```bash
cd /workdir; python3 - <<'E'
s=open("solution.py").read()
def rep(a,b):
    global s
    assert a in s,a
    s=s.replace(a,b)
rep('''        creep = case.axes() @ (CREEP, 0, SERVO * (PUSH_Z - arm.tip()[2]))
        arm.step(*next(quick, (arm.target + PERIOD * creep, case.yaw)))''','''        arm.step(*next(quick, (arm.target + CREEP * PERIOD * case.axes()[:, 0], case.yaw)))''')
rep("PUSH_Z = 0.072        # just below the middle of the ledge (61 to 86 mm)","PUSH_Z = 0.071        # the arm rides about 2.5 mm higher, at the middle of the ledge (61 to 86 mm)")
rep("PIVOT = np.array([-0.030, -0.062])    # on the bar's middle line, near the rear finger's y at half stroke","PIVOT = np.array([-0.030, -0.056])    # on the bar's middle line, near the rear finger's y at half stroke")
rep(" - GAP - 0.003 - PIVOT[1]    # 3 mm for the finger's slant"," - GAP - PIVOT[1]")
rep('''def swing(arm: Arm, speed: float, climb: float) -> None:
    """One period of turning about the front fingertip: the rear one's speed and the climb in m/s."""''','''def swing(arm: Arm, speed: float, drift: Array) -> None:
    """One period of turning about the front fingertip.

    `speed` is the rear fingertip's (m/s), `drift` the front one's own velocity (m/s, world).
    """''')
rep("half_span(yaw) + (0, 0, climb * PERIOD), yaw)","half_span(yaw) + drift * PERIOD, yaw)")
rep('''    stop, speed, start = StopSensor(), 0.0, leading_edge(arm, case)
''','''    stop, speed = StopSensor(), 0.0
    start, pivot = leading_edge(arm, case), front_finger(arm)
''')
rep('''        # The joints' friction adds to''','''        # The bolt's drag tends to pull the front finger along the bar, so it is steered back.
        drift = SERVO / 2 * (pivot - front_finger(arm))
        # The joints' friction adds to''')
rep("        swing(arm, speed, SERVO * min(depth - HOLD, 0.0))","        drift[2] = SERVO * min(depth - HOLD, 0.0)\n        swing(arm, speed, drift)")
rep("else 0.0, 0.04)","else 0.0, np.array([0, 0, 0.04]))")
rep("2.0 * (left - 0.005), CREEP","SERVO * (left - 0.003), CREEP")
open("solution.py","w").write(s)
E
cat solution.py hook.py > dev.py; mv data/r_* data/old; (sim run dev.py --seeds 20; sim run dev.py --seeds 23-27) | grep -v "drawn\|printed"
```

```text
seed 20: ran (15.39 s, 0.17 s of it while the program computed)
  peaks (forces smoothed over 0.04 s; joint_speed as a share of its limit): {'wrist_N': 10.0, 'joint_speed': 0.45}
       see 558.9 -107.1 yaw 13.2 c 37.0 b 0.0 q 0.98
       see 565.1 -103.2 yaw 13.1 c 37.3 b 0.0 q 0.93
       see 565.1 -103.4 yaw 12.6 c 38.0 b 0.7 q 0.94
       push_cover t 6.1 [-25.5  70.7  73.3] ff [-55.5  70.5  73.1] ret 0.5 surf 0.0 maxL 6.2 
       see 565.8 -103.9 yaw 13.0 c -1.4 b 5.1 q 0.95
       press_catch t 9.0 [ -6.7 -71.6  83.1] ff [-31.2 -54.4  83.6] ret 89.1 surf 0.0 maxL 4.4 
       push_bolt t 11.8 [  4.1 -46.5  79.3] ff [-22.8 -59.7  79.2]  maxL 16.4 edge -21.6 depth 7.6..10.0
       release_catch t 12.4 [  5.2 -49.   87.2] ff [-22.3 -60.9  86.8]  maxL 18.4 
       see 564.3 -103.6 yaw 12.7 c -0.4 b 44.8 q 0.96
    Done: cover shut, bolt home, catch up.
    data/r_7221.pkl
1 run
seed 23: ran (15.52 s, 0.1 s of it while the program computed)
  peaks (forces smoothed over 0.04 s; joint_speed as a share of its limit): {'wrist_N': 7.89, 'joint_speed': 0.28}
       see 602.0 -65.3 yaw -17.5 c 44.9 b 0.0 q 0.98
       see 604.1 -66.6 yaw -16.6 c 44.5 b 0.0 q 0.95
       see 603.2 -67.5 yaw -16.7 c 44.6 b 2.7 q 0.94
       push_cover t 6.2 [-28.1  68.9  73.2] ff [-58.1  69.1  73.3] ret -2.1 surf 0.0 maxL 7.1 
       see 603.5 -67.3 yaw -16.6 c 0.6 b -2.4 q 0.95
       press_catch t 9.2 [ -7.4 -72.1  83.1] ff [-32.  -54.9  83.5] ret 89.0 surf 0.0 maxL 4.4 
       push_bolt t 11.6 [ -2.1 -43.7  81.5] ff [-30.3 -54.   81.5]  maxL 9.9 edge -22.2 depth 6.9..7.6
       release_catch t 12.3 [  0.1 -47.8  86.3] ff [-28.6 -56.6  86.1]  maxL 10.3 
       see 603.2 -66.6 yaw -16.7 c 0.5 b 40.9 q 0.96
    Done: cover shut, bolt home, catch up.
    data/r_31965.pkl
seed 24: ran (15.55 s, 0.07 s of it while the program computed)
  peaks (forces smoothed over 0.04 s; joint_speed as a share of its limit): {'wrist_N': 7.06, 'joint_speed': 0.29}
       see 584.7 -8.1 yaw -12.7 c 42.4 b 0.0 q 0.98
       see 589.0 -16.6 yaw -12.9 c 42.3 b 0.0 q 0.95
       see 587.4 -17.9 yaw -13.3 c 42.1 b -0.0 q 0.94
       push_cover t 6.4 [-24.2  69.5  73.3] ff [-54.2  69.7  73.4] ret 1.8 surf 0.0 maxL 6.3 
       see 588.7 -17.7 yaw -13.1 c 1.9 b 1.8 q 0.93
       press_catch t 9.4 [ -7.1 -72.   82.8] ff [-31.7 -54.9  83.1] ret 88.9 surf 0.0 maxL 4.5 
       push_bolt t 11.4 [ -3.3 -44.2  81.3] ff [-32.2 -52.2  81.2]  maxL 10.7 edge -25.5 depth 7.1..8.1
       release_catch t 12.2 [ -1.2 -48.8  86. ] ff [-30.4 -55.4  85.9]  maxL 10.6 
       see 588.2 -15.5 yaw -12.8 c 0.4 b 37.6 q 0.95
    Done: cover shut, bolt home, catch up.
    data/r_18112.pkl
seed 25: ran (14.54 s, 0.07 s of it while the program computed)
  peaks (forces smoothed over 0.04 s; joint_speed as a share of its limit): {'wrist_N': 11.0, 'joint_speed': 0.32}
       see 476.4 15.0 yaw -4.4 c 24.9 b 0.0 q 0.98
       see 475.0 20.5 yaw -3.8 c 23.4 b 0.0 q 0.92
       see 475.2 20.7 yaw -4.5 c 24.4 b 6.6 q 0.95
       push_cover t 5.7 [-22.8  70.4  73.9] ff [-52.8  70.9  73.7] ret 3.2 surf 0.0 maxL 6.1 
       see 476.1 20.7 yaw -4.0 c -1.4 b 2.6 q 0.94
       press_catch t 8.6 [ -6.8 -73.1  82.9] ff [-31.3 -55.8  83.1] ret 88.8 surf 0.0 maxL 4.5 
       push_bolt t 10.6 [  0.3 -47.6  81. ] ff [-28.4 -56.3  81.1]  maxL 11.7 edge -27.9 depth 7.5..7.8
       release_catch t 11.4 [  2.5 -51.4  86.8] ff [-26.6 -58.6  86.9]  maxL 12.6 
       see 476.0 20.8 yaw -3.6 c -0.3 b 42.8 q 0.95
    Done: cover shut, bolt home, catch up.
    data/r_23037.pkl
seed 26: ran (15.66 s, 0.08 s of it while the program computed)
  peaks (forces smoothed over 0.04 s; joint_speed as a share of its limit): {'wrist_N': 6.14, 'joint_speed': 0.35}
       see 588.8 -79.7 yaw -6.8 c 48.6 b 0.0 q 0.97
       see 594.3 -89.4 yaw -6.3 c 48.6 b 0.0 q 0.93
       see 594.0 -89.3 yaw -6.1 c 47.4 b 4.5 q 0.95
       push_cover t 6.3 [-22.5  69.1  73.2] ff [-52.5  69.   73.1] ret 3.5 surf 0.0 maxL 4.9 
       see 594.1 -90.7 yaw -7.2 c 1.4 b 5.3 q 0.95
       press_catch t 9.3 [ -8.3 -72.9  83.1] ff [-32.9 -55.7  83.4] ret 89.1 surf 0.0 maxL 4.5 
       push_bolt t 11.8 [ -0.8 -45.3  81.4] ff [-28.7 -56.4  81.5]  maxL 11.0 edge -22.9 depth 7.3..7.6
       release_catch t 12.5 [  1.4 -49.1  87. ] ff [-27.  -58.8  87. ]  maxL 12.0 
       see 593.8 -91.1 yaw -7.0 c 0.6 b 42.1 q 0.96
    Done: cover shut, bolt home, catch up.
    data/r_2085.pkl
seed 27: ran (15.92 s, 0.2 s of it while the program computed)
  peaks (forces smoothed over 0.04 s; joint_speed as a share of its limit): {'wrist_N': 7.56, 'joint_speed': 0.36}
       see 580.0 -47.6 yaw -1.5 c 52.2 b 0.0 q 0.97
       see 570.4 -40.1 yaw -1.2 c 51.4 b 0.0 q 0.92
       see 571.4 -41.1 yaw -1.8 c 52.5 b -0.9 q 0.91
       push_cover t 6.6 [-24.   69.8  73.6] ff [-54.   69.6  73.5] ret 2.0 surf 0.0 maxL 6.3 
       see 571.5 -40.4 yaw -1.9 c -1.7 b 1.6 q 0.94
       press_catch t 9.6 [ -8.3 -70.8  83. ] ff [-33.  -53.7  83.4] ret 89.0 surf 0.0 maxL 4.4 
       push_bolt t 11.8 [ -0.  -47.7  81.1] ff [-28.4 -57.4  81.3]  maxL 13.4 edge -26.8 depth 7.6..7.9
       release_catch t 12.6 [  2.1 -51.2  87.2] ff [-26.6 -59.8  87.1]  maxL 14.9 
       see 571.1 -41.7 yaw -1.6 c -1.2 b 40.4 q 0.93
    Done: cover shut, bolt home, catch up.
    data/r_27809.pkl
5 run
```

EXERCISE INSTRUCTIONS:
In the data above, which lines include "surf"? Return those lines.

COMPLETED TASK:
       push_cover t 6.1 [-25.5  70.7  73.3] ff [-55.5  70.5  73.1] ret 0.5 surf 0.0 maxL 6.2 
       press_catch t 9.0 [ -6.7 -71.6  83.1] ff [-31.2 -54.4  83.6] ret 89.1 surf 0.0 maxL 4.4 
       push_cover t 6.2 [-28.1  68.9  73.2] ff [-58.1  69.1  73.3] ret -2.1 surf 0.0 maxL 7.1 
       press_catch t 9.2 [ -7.4 -72.1  83.1] ff [-32.  -54.9  83.5] ret 89.0 surf 0.0 maxL 4.4 
       push_cover t 6.4 [-24.2  69.5  73.3] ff [-54.2  69.7  73.4] ret 1.8 surf 0.0 maxL 6.3 
       press_catch t 9.4 [ -7.1 -72.   82.8] ff [-31.7 -54.9  83.1] ret 88.9 surf 0.0 maxL 4.5 
       push_cover t 5.7 [-22.8  70.4  73.9] ff [-52.8  70.9  73.7] ret 3.2 surf 0.0 maxL 6.1 
       press_catch t 8.6 [ -6.8 -73.1  82.9] ff [-31.3 -55.8  83.1] ret 88.8 surf 0.0 maxL 4.5 
       push_cover t 6.3 [-22.5  69.1  73.2] ff [-52.5  69.   73.1] ret 3.5 surf 0.0 maxL 4.9 
       press_catch t 9.3 [ -8.3 -72.9  83.1] ff [-32.9 -55.7  83.4] ret 89.1 surf 0.0 maxL 4.5 
       push_cover t 6.6 [-24.   69.8  73.6] ff [-54.   69.6  73.5] ret 2.0 surf 0.0 maxL 6.3 
       press_catch t 9.6 [ -8.3 -70.8  83. ] ff [-33.  -53.7  83.4] ret 89.0 surf 0.0 maxL 4.4 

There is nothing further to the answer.